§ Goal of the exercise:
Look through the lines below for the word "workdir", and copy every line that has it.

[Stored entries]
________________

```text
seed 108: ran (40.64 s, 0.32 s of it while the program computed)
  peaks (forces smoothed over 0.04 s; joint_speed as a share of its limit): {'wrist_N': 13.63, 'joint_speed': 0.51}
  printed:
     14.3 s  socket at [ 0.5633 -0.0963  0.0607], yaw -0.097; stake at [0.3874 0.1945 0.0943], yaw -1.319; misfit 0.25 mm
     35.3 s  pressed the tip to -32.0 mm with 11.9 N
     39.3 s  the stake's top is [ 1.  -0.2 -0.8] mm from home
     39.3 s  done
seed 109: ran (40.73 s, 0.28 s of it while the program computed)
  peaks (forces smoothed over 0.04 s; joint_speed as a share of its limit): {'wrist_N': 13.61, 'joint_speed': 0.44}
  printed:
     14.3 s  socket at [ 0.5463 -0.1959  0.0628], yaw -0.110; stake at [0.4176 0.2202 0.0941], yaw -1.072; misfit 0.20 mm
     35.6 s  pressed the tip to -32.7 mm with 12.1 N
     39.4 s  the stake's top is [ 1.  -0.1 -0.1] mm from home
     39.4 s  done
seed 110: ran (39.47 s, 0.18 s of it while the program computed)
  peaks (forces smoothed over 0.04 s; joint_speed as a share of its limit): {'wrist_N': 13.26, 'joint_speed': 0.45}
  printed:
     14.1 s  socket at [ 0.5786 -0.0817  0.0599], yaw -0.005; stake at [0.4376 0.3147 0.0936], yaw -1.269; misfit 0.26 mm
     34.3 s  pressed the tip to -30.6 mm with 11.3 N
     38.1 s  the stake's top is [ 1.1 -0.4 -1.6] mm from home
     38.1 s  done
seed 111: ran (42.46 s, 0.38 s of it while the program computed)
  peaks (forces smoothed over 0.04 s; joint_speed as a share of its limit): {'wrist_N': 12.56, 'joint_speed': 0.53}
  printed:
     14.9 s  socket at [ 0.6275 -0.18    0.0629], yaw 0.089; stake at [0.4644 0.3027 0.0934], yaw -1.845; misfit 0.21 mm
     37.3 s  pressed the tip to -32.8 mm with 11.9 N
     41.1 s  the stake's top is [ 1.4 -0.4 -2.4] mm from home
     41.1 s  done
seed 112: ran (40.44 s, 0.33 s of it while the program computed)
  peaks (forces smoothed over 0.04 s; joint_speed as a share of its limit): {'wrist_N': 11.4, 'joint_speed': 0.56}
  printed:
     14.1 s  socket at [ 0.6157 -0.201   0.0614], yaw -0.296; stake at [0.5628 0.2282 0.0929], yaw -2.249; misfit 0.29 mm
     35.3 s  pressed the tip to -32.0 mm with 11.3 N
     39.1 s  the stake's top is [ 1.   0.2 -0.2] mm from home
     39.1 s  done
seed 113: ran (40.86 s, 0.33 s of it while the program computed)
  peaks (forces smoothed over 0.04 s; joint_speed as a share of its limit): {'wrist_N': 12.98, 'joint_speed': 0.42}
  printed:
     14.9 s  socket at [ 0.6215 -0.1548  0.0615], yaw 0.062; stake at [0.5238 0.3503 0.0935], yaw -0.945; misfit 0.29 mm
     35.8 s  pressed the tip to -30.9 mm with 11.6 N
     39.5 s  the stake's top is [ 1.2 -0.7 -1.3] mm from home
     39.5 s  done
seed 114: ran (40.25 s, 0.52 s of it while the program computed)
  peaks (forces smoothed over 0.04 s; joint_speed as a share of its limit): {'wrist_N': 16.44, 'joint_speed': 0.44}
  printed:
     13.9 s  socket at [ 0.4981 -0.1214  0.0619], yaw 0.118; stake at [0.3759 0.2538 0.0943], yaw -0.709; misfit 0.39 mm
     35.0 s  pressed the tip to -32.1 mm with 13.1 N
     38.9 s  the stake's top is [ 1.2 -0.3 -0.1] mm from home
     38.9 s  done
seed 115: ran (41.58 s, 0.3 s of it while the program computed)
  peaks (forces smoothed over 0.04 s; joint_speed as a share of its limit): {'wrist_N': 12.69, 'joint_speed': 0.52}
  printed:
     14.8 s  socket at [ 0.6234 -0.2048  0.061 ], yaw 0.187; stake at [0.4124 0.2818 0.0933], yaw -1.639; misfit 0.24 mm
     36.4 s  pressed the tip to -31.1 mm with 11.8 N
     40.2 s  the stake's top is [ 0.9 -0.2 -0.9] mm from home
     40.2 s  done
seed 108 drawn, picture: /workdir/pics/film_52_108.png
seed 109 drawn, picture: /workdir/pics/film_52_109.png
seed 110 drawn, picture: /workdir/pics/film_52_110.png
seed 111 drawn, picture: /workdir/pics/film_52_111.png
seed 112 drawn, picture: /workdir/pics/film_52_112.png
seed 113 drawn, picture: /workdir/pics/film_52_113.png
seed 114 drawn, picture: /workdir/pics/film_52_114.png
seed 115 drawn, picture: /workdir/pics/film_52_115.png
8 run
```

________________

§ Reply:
seed 108 drawn, picture: /workdir/pics/film_52_108.png
seed 109 drawn, picture: /workdir/pics/film_52_109.png
seed 110 drawn, picture: /workdir/pics/film_52_110.png
seed 111 drawn, picture: /workdir/pics/film_52_111.png
seed 112 drawn, picture: /workdir/pics/film_52_112.png
seed 113 drawn, picture: /workdir/pics/film_52_113.png
seed 114 drawn, picture: /workdir/pics/film_52_114.png
seed 115 drawn, picture: /workdir/pics/film_52_115.png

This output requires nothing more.